Independent sample t-test was adopted for analysis of quantitative data and Chi-square test and Fisher exact test were adopted for the analysis of the qualitative data. Correlation between two quantitative variables was done by using Pearson’s correlation coefficient. Correlation coefficient ranges from 0 to 1: weak (r = 0 0.24), fair (r = 0.25–0.49), moderate (r = 0.5–0.74), strong (r = 0.75–1.0).

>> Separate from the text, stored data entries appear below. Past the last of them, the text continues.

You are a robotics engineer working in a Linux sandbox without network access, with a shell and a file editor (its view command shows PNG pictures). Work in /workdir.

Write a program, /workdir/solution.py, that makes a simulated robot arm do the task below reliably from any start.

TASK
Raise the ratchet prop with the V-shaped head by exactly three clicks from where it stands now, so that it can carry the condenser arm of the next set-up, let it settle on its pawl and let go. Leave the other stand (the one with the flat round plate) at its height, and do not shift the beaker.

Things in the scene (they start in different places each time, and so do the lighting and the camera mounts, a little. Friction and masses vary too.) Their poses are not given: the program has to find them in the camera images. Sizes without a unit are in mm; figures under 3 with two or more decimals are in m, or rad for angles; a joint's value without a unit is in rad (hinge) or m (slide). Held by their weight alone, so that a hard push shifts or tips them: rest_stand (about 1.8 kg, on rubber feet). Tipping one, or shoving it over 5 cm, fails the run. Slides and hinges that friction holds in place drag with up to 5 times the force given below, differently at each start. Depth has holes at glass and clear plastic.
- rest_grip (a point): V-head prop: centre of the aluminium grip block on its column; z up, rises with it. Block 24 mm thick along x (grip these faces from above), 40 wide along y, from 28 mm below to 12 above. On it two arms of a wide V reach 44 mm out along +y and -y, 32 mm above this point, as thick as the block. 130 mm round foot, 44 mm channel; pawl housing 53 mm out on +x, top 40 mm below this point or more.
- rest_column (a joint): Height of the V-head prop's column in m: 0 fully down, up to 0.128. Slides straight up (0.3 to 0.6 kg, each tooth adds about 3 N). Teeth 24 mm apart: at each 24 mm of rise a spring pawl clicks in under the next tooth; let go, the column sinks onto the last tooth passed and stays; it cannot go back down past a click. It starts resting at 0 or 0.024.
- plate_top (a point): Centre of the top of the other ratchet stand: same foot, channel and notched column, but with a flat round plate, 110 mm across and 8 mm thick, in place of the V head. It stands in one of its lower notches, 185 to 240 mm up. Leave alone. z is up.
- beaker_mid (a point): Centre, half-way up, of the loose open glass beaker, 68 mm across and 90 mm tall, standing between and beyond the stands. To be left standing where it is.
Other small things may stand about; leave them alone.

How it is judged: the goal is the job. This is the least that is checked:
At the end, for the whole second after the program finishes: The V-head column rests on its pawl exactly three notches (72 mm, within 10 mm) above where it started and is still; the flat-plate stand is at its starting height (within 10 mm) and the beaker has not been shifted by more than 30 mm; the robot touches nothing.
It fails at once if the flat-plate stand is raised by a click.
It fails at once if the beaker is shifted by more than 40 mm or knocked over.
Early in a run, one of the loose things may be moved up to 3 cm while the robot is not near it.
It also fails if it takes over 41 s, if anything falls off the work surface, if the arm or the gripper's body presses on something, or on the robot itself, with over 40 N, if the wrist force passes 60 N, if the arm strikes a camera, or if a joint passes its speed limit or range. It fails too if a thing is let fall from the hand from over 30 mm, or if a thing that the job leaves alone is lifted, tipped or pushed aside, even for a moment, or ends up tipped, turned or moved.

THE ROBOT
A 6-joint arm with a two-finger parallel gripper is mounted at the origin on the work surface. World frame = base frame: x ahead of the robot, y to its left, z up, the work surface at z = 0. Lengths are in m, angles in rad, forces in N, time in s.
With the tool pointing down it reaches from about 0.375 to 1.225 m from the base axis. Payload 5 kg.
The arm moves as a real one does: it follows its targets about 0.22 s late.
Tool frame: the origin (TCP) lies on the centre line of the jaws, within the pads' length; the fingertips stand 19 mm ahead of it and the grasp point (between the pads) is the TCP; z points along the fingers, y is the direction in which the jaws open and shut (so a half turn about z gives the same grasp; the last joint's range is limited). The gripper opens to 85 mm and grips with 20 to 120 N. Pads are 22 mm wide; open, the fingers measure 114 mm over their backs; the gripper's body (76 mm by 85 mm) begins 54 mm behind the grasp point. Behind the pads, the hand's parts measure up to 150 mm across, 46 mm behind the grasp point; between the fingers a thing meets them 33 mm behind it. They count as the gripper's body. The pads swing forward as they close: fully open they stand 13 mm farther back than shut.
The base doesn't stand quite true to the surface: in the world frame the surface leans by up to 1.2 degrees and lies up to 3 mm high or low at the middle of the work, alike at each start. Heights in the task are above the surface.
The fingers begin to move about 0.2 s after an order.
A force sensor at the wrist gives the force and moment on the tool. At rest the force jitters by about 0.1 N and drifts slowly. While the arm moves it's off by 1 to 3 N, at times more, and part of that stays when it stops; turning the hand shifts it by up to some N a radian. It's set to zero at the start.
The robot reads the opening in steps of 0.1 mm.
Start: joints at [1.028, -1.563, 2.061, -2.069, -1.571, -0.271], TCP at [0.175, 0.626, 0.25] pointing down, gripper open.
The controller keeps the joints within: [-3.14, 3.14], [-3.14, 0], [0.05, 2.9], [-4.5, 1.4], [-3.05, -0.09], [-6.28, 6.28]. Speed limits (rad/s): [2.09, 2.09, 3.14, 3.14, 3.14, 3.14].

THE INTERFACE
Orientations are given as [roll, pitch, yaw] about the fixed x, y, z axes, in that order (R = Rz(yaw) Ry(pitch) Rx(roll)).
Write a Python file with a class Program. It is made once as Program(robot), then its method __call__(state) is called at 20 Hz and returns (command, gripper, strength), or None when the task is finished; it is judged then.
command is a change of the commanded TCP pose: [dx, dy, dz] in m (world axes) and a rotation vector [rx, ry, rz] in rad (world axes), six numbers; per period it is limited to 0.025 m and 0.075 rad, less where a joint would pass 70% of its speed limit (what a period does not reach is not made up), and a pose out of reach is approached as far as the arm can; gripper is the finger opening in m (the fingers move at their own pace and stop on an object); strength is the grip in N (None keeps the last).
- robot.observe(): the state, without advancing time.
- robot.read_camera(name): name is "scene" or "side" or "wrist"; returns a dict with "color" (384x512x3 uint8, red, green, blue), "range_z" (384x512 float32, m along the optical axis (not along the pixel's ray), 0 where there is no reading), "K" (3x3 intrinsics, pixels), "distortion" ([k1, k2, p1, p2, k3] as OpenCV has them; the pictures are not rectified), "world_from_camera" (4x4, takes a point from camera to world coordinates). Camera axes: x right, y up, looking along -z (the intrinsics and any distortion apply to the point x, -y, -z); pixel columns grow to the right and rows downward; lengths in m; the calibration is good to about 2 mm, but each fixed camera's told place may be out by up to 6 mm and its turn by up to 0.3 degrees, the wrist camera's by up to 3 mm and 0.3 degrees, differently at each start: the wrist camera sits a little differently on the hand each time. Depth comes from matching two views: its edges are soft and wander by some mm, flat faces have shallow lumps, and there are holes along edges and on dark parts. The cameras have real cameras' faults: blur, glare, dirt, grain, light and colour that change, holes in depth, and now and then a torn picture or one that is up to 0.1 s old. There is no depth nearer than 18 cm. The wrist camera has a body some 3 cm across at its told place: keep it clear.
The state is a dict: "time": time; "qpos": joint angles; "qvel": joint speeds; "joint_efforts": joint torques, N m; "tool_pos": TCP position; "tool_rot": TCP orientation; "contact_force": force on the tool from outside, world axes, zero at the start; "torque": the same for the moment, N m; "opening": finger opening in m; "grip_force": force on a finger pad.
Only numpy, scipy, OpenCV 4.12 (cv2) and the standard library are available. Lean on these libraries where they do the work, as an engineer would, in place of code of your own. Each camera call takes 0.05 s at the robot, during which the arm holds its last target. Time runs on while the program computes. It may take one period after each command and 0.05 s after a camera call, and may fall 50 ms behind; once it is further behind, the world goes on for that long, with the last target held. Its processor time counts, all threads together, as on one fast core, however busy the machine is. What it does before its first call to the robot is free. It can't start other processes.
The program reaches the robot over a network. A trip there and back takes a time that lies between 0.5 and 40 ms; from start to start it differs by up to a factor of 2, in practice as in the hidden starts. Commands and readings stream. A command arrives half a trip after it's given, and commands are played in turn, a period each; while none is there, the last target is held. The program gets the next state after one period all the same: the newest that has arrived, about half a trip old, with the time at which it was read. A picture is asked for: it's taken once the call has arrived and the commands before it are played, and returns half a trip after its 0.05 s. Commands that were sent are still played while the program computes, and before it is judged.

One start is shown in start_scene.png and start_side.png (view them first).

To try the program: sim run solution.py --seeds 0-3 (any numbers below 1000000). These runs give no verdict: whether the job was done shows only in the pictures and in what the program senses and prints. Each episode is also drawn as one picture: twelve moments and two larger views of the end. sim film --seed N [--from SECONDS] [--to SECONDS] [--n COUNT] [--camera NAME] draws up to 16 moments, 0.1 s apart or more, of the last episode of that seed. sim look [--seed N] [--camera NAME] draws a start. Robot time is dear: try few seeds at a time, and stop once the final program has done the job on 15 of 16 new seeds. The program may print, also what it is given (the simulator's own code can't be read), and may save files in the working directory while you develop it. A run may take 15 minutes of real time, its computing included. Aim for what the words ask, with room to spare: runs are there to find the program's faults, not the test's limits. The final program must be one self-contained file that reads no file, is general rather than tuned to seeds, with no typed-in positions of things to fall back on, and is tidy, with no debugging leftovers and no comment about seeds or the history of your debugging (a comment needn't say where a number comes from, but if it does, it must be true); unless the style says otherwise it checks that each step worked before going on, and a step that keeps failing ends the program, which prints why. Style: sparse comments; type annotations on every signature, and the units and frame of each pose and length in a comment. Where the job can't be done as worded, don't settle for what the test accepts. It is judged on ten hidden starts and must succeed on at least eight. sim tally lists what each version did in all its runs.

P-value < 0.05 is considered significant and < 0.001 is highly significant.
Results
Baseline Characteristics
Data of 44 eyes of 44 patients having early/mild non-proliferative diabetic retinopathy and 30 eyes of 30 age- and gender-matched healthy controls were quantitatively evaluated and compared for the quantitative FAZ parameters, microvascular changes, and visual acuity. There was no significant difference between groups regarding age and gender (p = 0.17 and 0.26, respectively). Best-corrected visual acuity was significantly less in patients (p = 0.01). Central macular thickness was increased in patients compared to controls (p = 0.002).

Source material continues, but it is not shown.